Creating a Portfolio for Retirement

As we approach retirement it’s critical that we ensure our portfolios will provide a reliable and steady stream of income as we transition from the workforce. A few years ago many retirees learned this lesson the hard way when the financial markets all but collapsed.

If you are approaching retirement it’s a good idea to take a few minutes and analyze your portfolio’s holdings. At this point in your life you should be seeking to reduce the volatility of your asset accounts. This will help protect against large losses that could severely impact your quality of life during retirement.

Retirement Portfolio Allocation

Many individual investors have a large percentage of their portfolios allocated to stocks. While this is not optimal, I understand the attraction to stocks as they have more growth potential than other, less risky assets like Bonds and Certificates of Deposits. However, having a large allocation to stocks during a bear market can wreak havoc on a retiree’s lifestyle, thus it’s imperative that we allocate a higher percentage of our portfolios to fixed-income investments.
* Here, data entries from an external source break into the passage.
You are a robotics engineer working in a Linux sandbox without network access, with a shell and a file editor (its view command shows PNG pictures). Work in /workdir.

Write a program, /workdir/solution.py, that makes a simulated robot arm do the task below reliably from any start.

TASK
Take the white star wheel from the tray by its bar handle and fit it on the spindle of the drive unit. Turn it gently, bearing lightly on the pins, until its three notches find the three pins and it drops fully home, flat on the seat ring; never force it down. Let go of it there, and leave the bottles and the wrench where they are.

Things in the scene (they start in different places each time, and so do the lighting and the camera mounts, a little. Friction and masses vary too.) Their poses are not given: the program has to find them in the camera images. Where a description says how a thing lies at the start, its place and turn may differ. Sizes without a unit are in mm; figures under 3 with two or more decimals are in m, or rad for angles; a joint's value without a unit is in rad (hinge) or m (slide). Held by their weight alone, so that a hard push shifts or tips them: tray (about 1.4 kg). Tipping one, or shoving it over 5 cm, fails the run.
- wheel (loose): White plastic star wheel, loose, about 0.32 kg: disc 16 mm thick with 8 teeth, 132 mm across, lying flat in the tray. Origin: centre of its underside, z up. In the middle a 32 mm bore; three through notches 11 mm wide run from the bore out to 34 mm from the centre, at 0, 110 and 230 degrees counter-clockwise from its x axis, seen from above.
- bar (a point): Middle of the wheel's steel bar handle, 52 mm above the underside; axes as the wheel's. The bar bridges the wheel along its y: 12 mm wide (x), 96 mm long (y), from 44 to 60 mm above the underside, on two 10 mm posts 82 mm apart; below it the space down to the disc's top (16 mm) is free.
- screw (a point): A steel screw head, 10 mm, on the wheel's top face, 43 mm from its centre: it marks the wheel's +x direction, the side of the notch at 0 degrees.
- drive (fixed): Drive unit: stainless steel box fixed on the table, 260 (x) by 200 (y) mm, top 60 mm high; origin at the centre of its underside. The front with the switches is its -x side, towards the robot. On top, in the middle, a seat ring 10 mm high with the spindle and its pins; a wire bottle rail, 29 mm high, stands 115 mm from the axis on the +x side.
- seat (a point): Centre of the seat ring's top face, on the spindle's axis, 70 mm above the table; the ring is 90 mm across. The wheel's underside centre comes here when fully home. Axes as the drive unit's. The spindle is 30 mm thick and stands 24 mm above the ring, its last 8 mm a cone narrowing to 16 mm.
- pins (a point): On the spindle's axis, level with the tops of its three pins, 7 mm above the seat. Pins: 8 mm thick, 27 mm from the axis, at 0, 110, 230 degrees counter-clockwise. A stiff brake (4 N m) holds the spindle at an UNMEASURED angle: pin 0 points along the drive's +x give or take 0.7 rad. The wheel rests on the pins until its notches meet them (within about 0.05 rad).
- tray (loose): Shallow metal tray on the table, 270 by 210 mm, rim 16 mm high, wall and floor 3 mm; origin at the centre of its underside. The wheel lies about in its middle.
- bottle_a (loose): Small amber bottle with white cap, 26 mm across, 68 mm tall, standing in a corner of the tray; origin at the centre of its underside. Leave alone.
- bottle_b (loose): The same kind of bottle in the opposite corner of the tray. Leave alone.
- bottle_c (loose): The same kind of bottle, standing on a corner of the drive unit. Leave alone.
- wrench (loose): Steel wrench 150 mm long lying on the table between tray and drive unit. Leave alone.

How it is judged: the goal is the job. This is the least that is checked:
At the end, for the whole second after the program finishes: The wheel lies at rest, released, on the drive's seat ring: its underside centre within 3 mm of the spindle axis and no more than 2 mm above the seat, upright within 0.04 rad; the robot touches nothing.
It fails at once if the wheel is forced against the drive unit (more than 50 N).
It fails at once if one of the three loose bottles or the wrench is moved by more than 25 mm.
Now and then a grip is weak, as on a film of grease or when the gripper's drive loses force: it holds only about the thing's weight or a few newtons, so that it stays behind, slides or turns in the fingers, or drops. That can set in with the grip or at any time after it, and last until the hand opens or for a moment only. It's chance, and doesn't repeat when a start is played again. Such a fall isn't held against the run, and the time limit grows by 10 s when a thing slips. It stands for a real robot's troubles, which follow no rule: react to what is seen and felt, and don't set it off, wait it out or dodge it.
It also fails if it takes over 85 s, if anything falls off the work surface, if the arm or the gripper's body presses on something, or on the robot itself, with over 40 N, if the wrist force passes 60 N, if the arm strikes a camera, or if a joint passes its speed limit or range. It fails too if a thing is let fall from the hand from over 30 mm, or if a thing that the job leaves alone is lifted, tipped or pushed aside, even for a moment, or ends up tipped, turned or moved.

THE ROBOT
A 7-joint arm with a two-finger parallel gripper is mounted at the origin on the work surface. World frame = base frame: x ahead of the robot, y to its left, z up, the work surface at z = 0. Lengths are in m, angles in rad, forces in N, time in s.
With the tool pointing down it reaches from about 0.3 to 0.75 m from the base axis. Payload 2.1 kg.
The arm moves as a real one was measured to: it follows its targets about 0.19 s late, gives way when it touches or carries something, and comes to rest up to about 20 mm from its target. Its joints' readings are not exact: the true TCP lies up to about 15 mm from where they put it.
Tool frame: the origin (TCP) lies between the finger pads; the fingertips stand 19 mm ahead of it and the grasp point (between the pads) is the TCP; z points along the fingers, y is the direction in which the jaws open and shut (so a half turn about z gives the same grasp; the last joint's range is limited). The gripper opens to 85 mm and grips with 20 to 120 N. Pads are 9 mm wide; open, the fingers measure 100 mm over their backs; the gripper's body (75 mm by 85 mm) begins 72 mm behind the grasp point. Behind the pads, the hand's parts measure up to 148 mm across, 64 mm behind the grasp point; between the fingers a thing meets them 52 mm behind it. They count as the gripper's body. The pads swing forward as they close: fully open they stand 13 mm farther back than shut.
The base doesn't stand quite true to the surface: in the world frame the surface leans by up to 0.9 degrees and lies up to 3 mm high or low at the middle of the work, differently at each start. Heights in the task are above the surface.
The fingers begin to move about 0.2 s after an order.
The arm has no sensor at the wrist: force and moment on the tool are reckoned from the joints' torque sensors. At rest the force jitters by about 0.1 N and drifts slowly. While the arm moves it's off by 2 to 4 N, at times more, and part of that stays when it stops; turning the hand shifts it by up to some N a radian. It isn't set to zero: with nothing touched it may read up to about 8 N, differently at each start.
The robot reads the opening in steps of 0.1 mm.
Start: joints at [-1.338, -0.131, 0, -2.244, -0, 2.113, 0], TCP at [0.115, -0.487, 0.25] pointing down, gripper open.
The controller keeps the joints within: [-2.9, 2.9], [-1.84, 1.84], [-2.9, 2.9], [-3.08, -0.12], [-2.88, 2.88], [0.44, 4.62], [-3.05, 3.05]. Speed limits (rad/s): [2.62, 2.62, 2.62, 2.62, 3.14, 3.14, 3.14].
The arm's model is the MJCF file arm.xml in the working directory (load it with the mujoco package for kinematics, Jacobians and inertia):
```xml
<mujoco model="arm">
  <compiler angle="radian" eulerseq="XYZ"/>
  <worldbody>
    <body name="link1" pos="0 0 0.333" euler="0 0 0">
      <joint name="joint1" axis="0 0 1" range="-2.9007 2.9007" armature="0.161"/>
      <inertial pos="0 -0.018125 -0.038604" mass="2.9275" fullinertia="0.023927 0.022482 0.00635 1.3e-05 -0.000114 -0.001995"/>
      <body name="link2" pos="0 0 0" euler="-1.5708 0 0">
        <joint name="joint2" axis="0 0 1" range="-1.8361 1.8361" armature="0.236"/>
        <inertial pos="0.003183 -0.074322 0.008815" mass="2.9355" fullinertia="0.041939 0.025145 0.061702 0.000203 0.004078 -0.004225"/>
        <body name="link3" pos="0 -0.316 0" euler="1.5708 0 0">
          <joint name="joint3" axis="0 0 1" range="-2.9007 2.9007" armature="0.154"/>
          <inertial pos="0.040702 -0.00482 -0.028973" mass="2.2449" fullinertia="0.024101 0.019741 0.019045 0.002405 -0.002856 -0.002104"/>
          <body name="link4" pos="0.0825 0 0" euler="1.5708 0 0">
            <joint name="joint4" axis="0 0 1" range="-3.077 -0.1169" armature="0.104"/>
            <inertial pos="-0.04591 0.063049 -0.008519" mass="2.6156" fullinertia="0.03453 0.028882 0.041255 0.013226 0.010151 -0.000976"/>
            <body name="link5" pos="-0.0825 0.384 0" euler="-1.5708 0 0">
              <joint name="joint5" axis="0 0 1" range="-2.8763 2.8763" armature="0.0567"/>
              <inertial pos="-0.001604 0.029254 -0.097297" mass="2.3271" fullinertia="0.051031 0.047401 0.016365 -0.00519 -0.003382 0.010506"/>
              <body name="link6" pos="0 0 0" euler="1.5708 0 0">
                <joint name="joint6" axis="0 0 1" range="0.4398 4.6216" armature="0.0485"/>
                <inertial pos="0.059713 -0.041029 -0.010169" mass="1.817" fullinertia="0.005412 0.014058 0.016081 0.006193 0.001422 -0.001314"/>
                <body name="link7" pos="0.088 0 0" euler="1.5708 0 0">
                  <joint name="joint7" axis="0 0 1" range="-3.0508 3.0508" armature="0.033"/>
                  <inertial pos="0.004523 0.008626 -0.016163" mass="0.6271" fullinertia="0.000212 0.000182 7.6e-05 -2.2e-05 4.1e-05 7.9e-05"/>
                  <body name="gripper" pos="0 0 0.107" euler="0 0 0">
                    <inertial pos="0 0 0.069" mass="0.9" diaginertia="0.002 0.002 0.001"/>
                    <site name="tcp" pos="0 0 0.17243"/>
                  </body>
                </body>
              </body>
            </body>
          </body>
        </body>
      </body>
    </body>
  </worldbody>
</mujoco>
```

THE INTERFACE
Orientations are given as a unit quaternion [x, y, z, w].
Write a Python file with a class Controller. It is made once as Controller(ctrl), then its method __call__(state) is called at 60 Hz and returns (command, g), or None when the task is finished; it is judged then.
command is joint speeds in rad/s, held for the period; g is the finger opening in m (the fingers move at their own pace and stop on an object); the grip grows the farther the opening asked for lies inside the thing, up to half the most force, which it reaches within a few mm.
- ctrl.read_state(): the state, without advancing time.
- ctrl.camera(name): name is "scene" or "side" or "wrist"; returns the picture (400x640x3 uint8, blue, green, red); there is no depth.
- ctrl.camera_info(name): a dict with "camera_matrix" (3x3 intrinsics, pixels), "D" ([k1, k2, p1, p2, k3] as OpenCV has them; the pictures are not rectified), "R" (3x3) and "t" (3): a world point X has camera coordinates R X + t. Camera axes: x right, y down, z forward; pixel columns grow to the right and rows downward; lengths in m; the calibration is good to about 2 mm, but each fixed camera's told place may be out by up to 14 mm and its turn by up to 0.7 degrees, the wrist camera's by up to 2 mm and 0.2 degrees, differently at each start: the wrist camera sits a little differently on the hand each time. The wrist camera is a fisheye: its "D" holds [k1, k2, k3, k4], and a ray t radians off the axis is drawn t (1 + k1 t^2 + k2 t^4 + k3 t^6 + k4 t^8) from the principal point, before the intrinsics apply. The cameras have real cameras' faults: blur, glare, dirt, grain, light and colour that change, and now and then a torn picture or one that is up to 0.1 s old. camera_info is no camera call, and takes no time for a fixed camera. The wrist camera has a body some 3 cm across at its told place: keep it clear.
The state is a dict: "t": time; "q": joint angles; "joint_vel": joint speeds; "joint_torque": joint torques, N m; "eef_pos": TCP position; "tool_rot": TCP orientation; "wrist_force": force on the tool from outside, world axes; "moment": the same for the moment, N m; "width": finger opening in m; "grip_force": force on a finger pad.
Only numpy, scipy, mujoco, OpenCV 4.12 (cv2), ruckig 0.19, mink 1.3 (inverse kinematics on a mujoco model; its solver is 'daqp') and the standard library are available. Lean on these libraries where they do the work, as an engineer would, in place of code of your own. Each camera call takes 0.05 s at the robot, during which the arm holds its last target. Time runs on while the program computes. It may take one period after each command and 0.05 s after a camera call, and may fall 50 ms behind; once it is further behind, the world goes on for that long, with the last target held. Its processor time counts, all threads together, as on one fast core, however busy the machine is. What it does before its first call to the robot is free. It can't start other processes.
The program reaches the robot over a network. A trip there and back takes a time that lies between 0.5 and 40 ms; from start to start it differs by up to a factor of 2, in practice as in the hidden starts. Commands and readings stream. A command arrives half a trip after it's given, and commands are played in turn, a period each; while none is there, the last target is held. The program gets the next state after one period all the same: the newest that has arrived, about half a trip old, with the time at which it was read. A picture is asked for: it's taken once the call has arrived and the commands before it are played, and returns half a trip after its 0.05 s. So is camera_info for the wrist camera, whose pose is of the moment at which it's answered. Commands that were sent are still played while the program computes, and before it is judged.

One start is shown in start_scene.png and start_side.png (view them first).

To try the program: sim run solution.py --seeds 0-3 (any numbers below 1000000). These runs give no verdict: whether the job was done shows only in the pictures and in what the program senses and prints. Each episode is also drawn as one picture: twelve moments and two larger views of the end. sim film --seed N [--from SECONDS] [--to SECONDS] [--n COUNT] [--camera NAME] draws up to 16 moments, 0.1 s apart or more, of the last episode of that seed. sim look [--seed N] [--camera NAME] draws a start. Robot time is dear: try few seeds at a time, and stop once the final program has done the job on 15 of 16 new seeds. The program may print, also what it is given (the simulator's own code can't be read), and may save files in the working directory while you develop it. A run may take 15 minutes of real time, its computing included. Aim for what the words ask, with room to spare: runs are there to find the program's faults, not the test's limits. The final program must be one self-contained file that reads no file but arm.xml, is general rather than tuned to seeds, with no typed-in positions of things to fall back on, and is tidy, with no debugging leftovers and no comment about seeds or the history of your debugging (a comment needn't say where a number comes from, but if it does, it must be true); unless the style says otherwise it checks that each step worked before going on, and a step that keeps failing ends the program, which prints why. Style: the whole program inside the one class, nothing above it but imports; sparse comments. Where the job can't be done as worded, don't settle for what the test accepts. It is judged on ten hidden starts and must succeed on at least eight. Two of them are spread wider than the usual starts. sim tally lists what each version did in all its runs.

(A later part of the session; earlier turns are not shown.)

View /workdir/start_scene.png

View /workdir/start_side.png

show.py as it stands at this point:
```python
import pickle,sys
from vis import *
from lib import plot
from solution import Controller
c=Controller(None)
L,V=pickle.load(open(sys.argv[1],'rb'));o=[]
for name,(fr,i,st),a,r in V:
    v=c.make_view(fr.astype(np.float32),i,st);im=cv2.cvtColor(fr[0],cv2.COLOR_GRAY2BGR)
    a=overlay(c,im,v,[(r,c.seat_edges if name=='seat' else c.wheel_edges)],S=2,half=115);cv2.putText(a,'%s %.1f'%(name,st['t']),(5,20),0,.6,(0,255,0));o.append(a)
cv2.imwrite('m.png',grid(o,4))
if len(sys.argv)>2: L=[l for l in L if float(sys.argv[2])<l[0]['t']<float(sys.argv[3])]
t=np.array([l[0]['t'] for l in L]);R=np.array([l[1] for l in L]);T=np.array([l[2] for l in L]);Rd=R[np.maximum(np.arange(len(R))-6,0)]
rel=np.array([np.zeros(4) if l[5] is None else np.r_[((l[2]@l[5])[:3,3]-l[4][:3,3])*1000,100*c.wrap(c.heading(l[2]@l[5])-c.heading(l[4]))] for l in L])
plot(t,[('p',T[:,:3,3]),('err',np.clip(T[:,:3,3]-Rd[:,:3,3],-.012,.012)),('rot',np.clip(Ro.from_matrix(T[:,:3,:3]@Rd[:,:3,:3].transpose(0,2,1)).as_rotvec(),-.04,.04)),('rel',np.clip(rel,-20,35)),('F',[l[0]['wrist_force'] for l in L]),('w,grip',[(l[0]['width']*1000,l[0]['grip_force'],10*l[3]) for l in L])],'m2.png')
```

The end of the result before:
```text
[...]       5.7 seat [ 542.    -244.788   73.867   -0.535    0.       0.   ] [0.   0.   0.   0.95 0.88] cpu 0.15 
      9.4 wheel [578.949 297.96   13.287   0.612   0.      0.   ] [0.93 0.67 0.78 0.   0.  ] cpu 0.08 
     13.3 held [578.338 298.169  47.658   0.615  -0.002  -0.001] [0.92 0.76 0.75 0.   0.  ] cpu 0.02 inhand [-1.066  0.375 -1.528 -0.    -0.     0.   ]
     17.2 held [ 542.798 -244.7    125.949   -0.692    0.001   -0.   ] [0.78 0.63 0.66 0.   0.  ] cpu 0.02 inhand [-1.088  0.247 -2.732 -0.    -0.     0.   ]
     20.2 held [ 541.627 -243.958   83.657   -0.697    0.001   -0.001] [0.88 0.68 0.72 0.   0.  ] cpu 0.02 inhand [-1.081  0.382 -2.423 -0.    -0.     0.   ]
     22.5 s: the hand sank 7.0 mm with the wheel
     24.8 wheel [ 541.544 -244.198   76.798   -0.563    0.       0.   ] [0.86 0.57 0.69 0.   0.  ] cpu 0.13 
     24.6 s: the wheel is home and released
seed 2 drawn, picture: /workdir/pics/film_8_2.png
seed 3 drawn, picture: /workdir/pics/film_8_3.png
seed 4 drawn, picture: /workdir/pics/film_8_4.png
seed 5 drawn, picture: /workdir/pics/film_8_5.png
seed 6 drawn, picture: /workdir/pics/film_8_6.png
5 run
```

Fixed-income investments include assets such as Treasury Notes and Bills, Bonds and Certificates of Deposit. While these assets do not promise high returns their safety, especially to retired investors, is priceless.

The Right Mix of Retirement Assets

Finding the perfect portfolio is a fools errand. This is due to the fact that there are too many lifestyle variables to consider. However, there are portfolio allocations that are better than others and this is the key to successful investing during retirement.

With that said, in a general sense a good retirement portfolio includes no more than 50% of its allocation to stocks. The remaining portion of the portfolio should be dedicated to fixed-income investments. However I would normally suggest a much higher allocation of 75%-85% of a portfolio to fixed-income assets. A retirement portfolio with these allocations would provide financial security and a little hedge against inflation. Both of these factors are an important part of retirement planning.

A Model Retirement Portfolio

As an investor myself, I am partial to ETFs and Mutual Funds for my retirement accounts. This is due to the ease of allocation and portfolio management. In addition these funds provide easy diversification. So with that in mind you can use the following model retirement portfolio as a start when determining your portfolio’s allocation.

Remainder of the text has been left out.